7 janvier > Roman Etats-Unis

C’est toujours émouvant de lire les premiers textes d’une écrivaine célébrée dans le monde entier. Loin de ressembler à des balbutiements, le deuxième roman de Louise Erdrich confirme déjà tout son talent. Publié en 1986 aux Etats-Unis, il paraît une première fois en France il y a presque trente ans et passe alors quasi inaperçu. Francis Geffard le ressort dans sa prestigieuse collection "Terres d’Amérique". On plonge dans les profondeurs du pays avec ce livre signé par la lauréate du National Book Award, également à la tête d’une librairie indépendante, Birchbark Books, birchbark désignant l’écorce de bouleau, qui sert à fabriquer les livres. Philip Roth la compare à Faulkner, mais on peut aussi y voir des touches de Steinbeck ou de Dickens. On sent que son encre, si romanesque, s’est frottée à la poésie et à la littérature de jeunesse, tant elle s’enrichit de descriptions vivaces de paysages et de personnages.

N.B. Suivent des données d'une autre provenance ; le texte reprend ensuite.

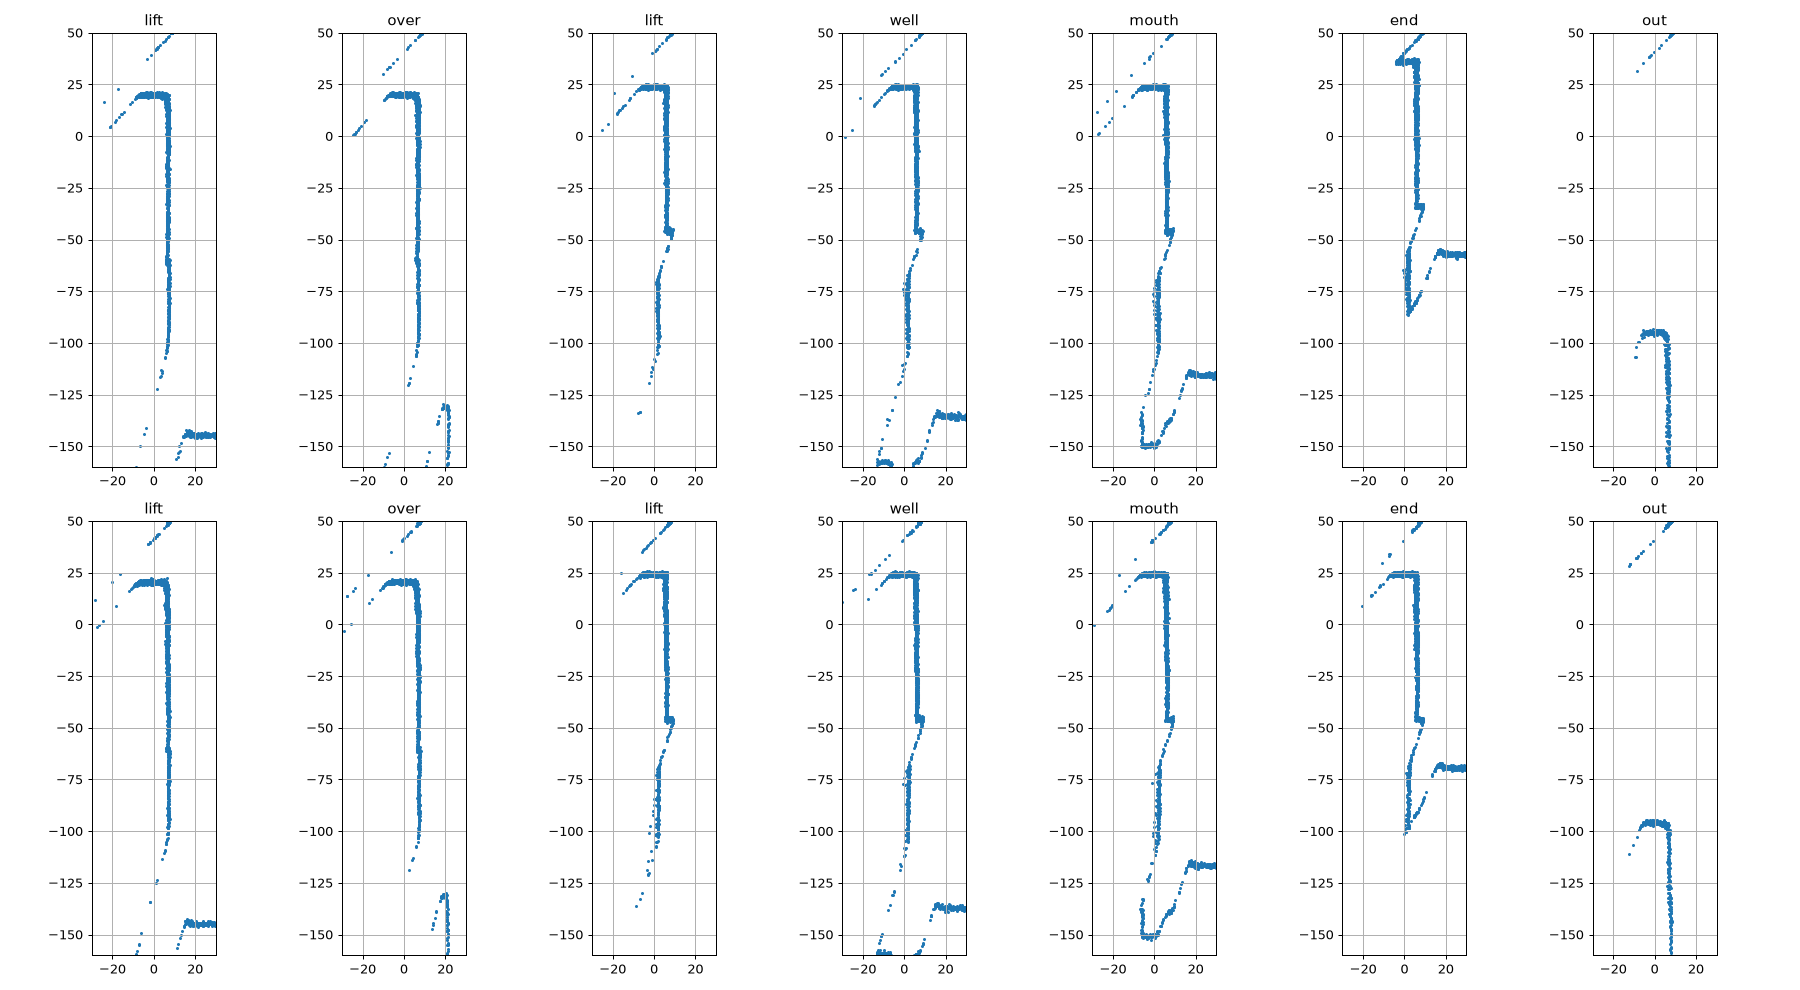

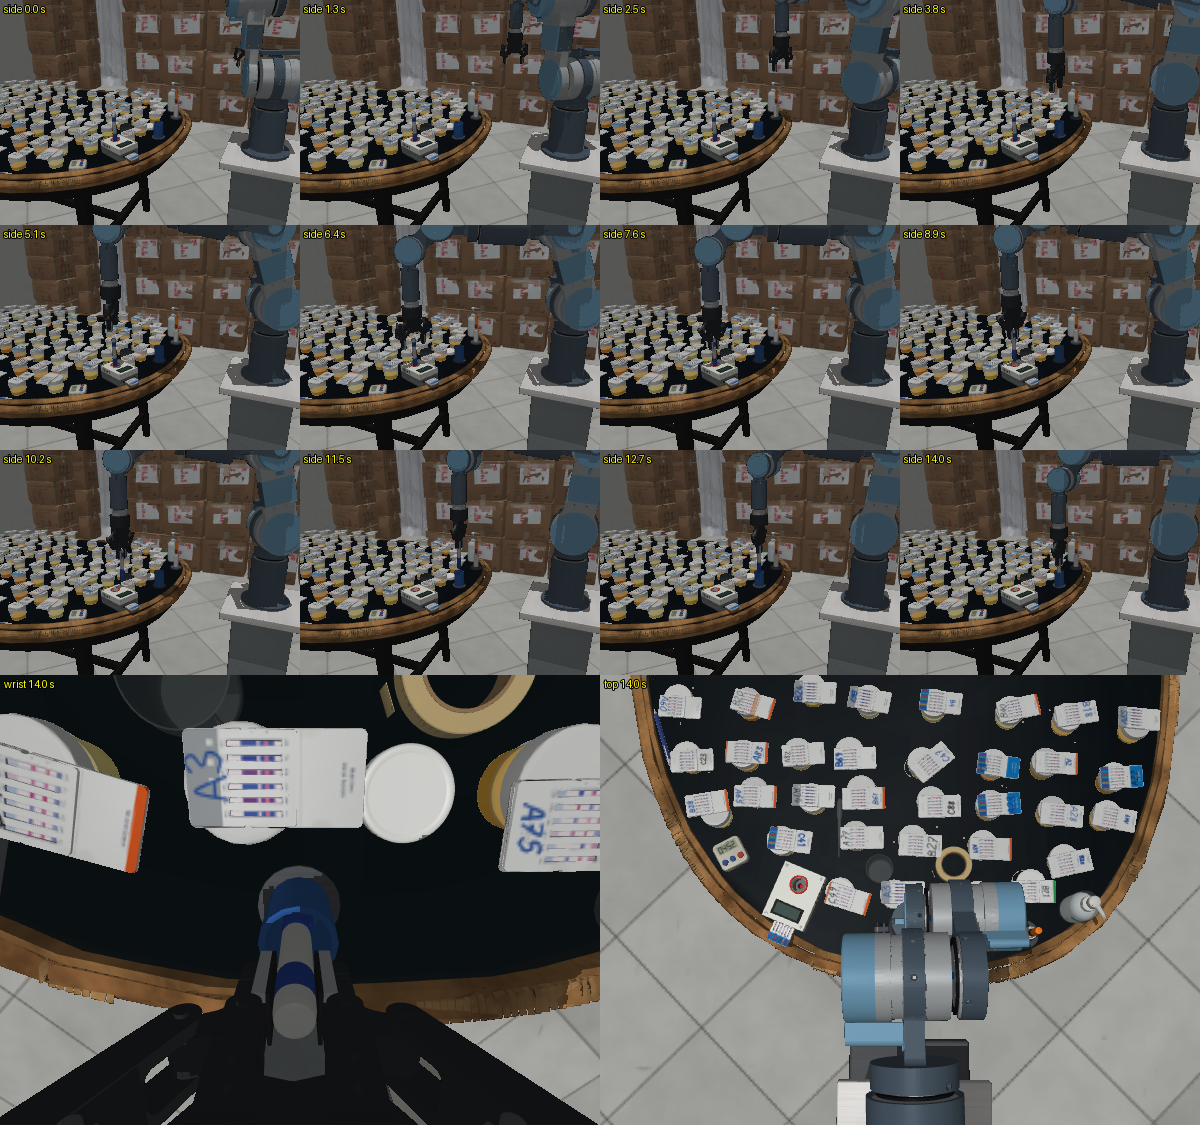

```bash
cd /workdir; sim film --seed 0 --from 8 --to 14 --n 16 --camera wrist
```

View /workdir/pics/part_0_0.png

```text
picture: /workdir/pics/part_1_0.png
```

Nous sommes en 1932, dans le petit village d’Argus. C’est là que débarquent deux bambins paumés. Ils ont été abandonnés par leur mère célibataire de façon rocambolesque. Une répercussion de la Grande Dépression et de la pauvreté ambiante ? Mary est adoptée par sa tante et les siens, mais Karl préfère se dérober à cette réalité. Cet éternel vagabond ne pourra jamais se poser. "Même dans sa tempête de larmes, il n’avait pas touché le fond de sa perte." Tour à tour, ces protagonistes, pleins de maladresse et de tendresse, prennent la parole aux côtés de Sita, leur cousine obsédée par la beauté, ou de Celestine, la meilleure copine indienne.

La famille, thème récurrent de l’œuvre d’Erdrich, apparaît ici éclatée. Tels des lambeaux déchirés, ses membres tentent de s’agripper les uns aux autres. La vie les malmène, mais ils se bagarrent pour rebondir. Mary et Karl restent pourtant ces enfants abandonnés qui ont dû grandir autrement. On les voit devenir adultes, découvrir que l’existence ne correspond pas aux "romans à l’eau de rose". Ces battants sont bien obligés de survivre, mais ils se montrent parfois impitoyables avec eux-mêmes. Résolument touchants, ils nous donnent envie de les sauver, par moments. "Je savais que ma vie n’aurait rien d’un tunnel d’amour trouant les ténèbres. Je ne choisis pas la solitude. Qui donc la choisirait ? Elle me vint comme une sorte de vocation."

L’auteure ne manque ni d’humour, ni de saveur, ni de violence ou de lucidité pour décrire ces rendez-vous manqués avec les autres, soi-même ou l’existence. Une fois qu’on plonge dans cette aventure intense, on oublie le monde environnant tant ses héros se révèlent émouvants et prenants.